Je suis d'accord avec Laurent Mauduit, il y a un problème de respiration. Comment voulez-vous qu'une démocratie fonctionne quand ce sont les mêmes qui décident, qui alertent, qui sanctionnent et qui conseillent ? Je le répète, il y a une trop forte endogamie. Une démocratie doit avancer grâce à la confrontation de pensées diverses.
Je suis d'accord pour dire que tous les organismes placés auprès du Gouvernement pour le conseiller obéissent aux mêmes schémas. Le conseil d'analyse économique créé par Jospin était, lui, un peu plus divers, avec des profils économiques variés.

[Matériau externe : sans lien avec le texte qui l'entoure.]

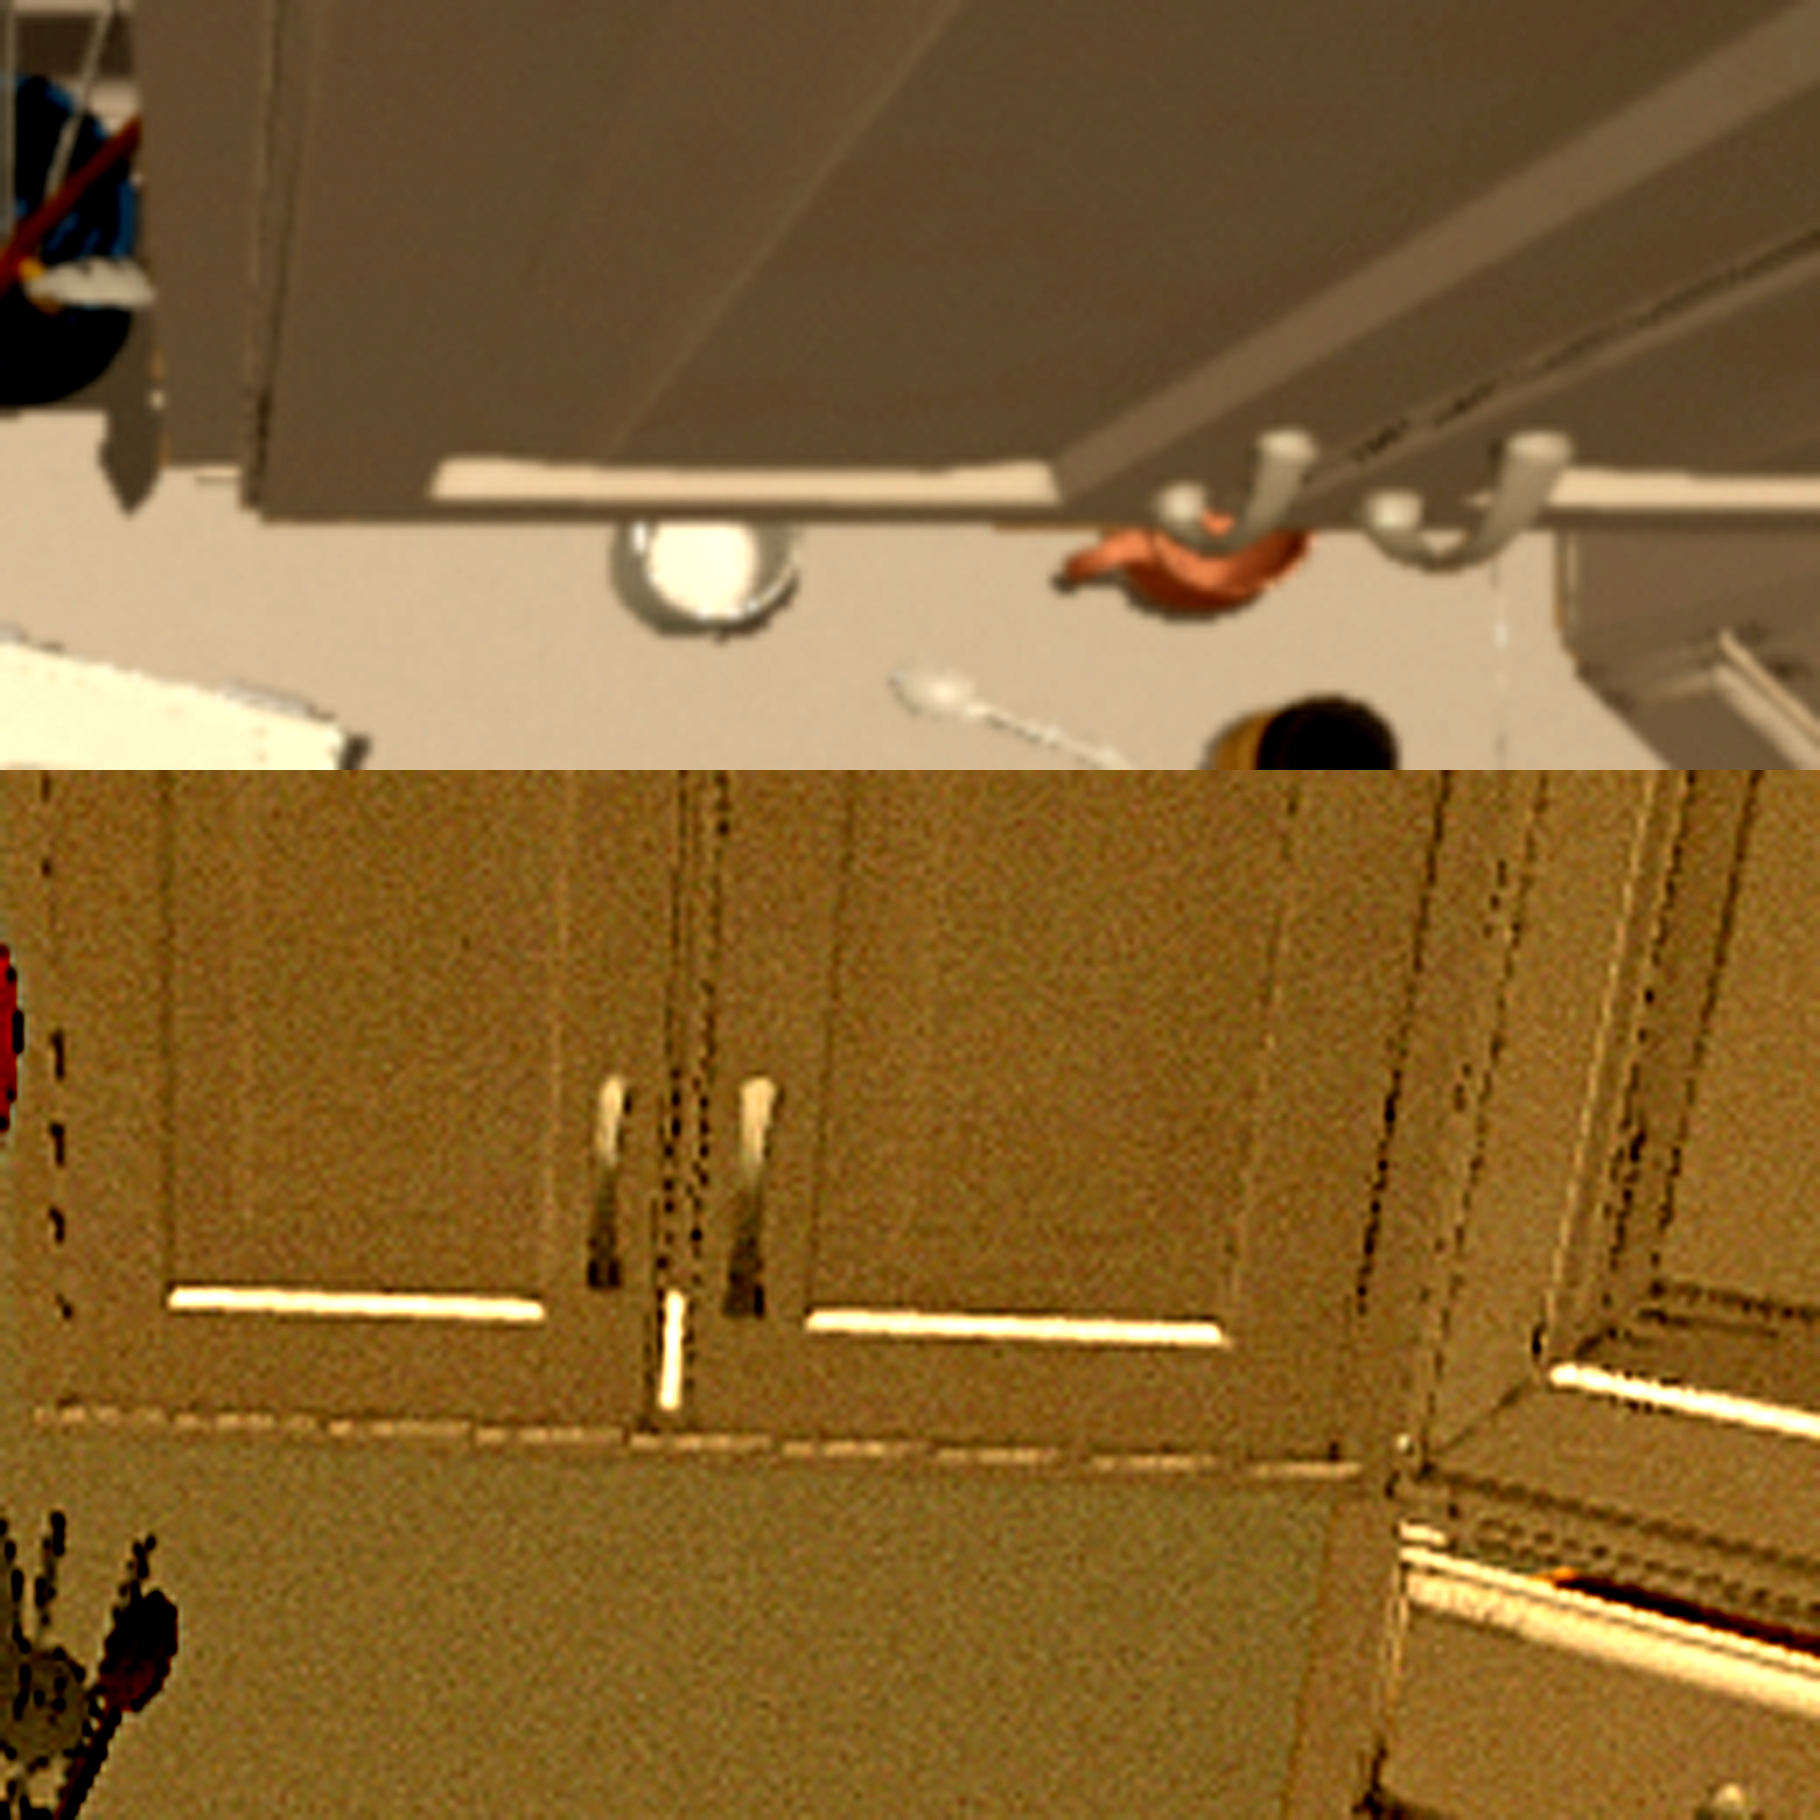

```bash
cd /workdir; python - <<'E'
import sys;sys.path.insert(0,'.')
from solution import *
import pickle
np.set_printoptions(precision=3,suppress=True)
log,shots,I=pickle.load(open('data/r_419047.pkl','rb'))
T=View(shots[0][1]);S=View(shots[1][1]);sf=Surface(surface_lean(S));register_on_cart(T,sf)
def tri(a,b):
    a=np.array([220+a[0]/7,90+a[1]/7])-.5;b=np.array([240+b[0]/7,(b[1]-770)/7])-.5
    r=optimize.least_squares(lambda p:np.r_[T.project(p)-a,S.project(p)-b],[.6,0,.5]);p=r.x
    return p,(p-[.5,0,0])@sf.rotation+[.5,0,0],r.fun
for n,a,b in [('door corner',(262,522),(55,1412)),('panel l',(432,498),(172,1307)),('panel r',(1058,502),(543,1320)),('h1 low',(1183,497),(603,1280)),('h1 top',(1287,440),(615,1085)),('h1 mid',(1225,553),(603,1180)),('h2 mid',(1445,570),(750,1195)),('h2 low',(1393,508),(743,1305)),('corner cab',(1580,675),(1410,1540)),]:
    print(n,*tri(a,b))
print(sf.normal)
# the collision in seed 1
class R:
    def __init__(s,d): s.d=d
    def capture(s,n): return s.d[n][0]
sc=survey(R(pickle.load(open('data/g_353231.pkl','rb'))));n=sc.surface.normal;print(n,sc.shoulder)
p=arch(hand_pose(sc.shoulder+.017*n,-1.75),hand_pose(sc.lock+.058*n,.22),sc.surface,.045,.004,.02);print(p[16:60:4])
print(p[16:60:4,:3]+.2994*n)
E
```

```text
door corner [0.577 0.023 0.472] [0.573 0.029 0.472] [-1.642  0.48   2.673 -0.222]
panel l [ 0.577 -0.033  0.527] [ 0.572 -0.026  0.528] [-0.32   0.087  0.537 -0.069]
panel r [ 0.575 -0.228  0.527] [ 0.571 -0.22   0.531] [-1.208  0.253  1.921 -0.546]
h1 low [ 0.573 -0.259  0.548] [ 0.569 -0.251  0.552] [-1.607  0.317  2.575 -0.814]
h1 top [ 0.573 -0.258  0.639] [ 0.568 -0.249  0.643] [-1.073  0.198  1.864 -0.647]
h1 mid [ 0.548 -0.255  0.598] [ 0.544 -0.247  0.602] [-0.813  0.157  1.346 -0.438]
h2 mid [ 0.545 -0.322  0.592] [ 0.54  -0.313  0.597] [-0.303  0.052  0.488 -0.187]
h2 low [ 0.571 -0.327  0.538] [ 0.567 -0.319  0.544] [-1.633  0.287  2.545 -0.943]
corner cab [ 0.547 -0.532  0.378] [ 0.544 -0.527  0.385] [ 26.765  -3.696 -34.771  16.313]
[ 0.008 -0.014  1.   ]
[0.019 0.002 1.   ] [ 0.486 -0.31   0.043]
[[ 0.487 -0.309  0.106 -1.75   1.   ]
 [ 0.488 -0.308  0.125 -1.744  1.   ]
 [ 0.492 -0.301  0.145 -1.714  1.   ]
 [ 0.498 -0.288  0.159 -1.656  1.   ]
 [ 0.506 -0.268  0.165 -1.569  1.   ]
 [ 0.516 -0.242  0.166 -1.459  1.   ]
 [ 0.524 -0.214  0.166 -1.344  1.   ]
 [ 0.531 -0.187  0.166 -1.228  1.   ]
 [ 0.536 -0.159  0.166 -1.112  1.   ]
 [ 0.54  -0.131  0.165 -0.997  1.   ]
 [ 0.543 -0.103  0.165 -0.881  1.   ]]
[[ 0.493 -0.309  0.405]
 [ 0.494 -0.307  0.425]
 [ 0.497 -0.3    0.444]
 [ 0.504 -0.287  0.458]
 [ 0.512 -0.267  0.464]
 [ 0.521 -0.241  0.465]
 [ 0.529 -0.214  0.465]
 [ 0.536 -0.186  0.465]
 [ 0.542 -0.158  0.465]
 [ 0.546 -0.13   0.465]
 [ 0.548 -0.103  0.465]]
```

Pour revenir à Harvard, les étudiants qui arrivent ont déjà choisi leur métier dans la fonction publique et ils suivent les cours correspondant à la spécialité choisie (urbanisme, diplomatie, économie). Cela fait d'eux des fonctionnaires tout à fait compétents. À l'ENA, c'est un peu le hasard qui détermine les affectations. En plus, les fonctionnaires ne restent pas en poste assez longtemps pour acquérir une véritable expertise. La première chose qu'a faite Édouard Philippe en arrivant au Conseil d'État, c'est de se demander où il pourrait atterrir politiquement. Cela n'est pas sain.
La formation de nos hauts fonctionnaires est à revoir, en mettant l'accent sur le choix des métiers, sur la formation permanente et sur la diversité des formateurs.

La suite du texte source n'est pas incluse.